The use of the word when describing products and designs arose from the British Design Council's nominations from the 1940s onward (although in those days it was known as the Council of Industrial Design). Such design icons included the London Underground Railway's map, the London omnibus, and the Concorde aircraft.
What makes a design icon?
Evidently visual appeal had a high ranking in the Design Council's judgement. Difficulty, size and complexity of engineering projects do not necessarily qualify for fame. Projects such as nuclear power stations seem to not be regarded as icons. Some British aircraft, such as the Comet, might have become so, but were dogged by failures.
The vital ingredient seems to be that a project catches people's imagination. Thus, the atomic bomb would be an icon of the first half of the 20th century, and the Apollo Project an icon of the second half.

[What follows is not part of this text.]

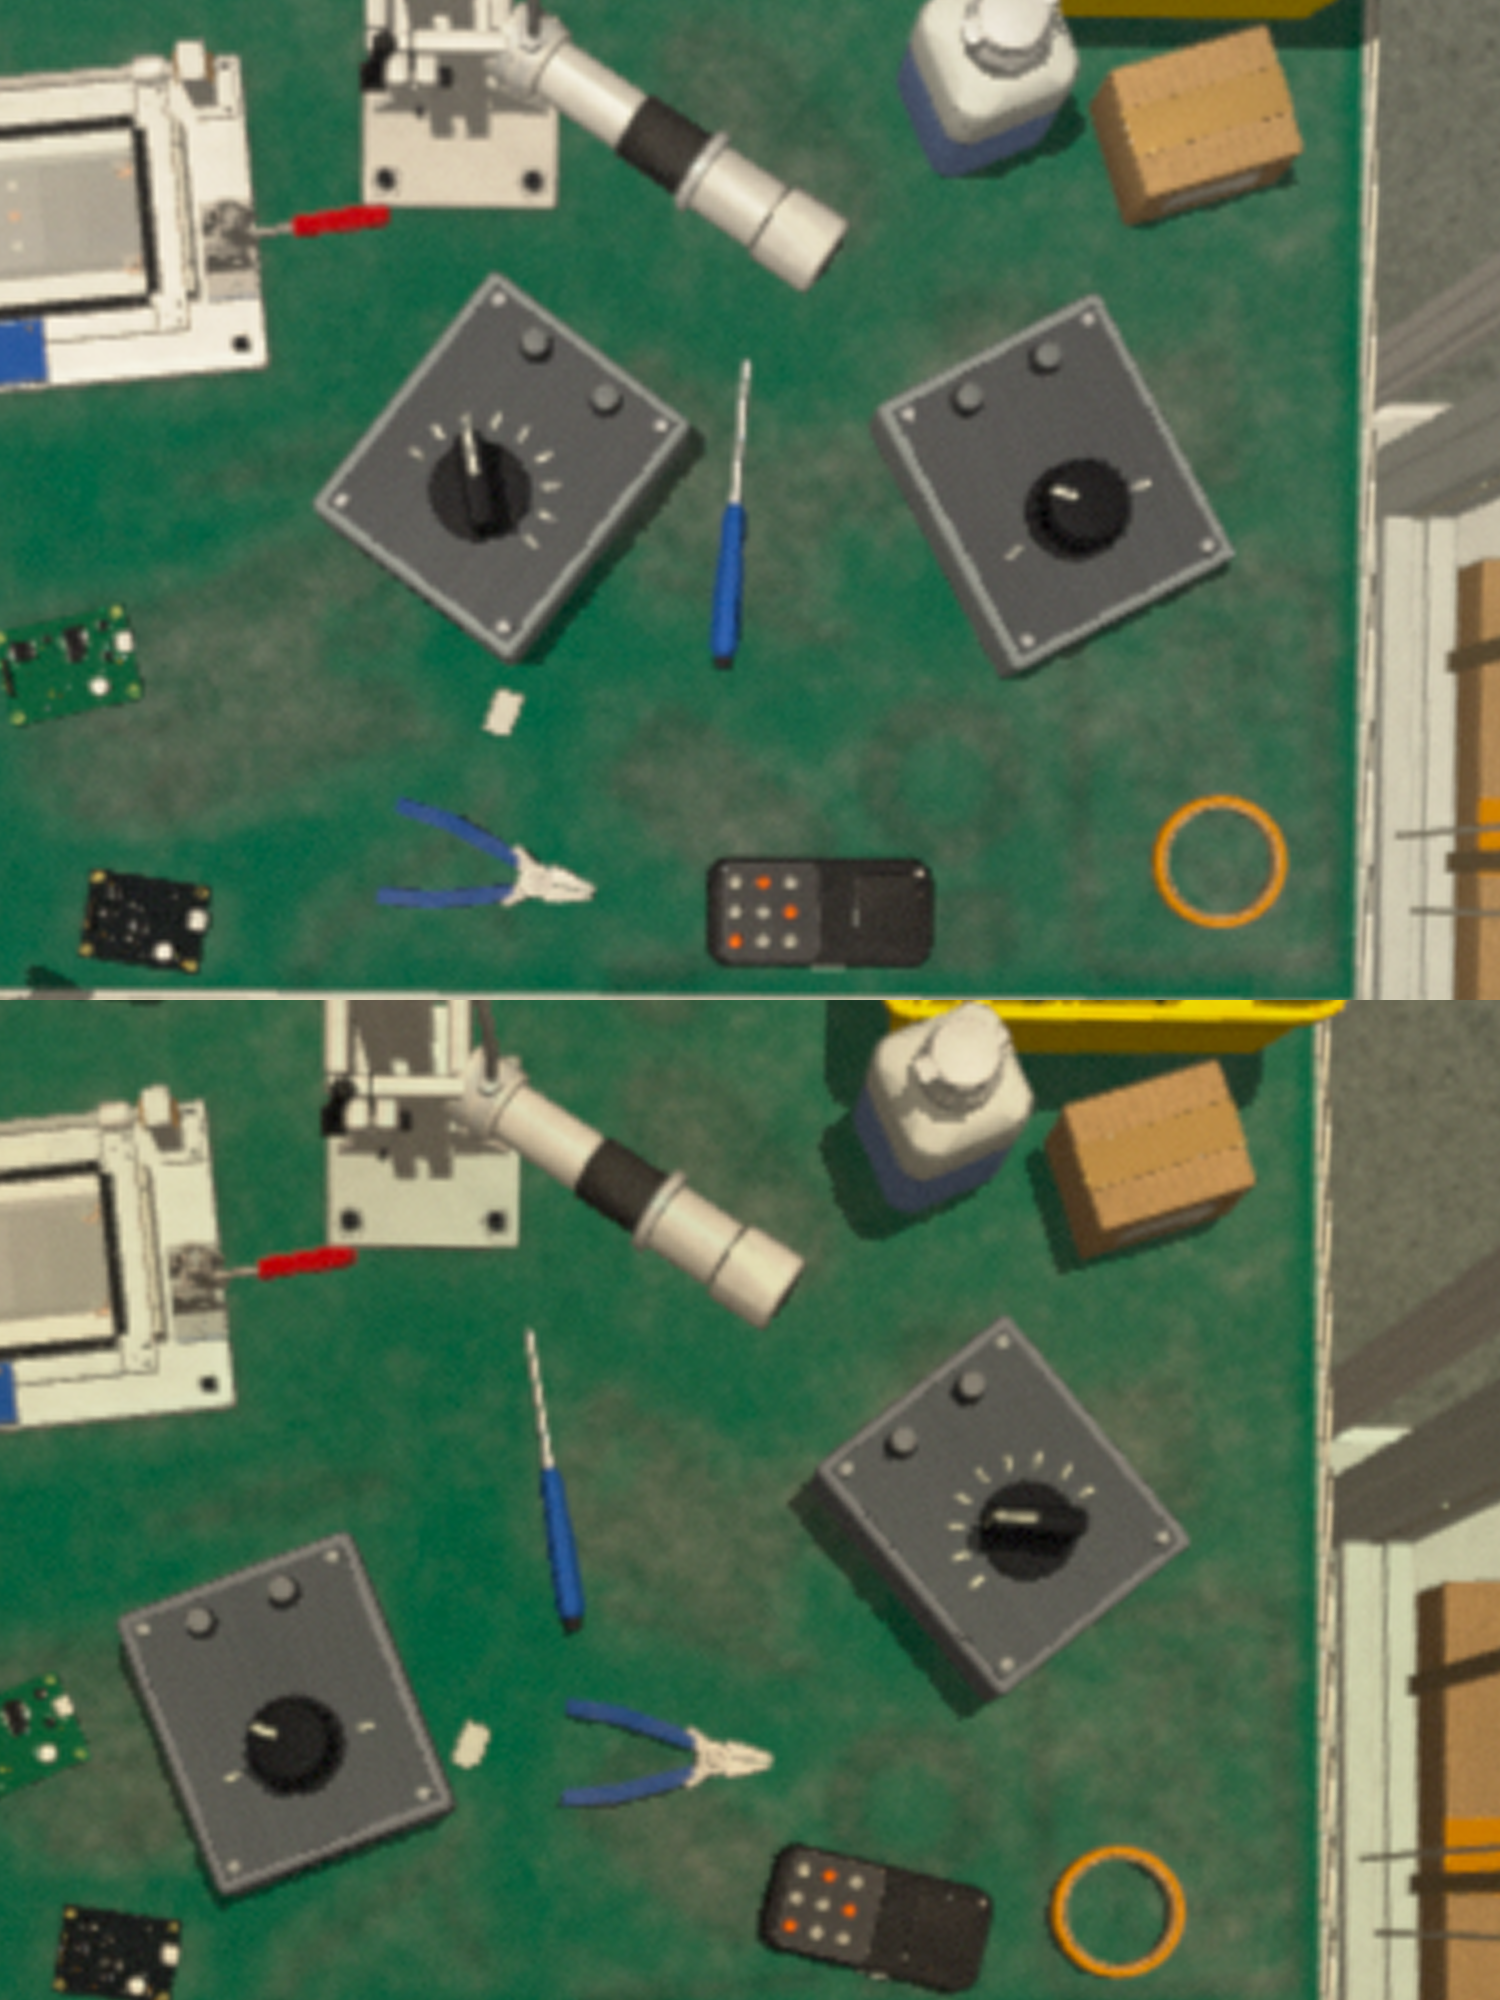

The latest iconic engineering project was launched on 23 October, 2008. The Bloodhound SSC aims to break the landspeed record and will be the first car to achieve 1000 miles an hour (Engineering Designer, January/February 2009). At the project's launch Lord Drayson, Minister of State for Science and Innovation, described the project's iconic status and purpose as: "a catalyst for the next generation of British engineers."
The design team is based in Bristol, and they are now showing the world, via the internet and in real time, how a complex engineering product is actually designed and by whom. But the Bloodhound SSC will not be the first iconic design to emerge from Bristol.
One hundred years of aerospace at Bristol
In 1909 the British and Colonial Aeroplane Company was set up in Bristol. It became famous in the 1930s as the Bristol Aeroplane Company, making a twin engined monoplane, the 'Britain First' (or Bristol Type 142), which was faster than the fighter aircraft of the time. A celebration of 100 years of aerospace at Bristol can be found on www.bristolaero.com and the anniversary is being marked in Bristol in several ways.
Within living memory there have been aerospace engineering projects at Bristol which might qualify as 'iconic'. I have been fortunate to have been associated with five of them. Some were a world first, others were commercially successful (sometimes both).
'40s
1940s--A passenger aircraft to fly the Atlantic non-stop
This was just possible with eight of the largest piston engines available, clever streamlining, very light structure, and much new technology, in the Brabazon aircraft.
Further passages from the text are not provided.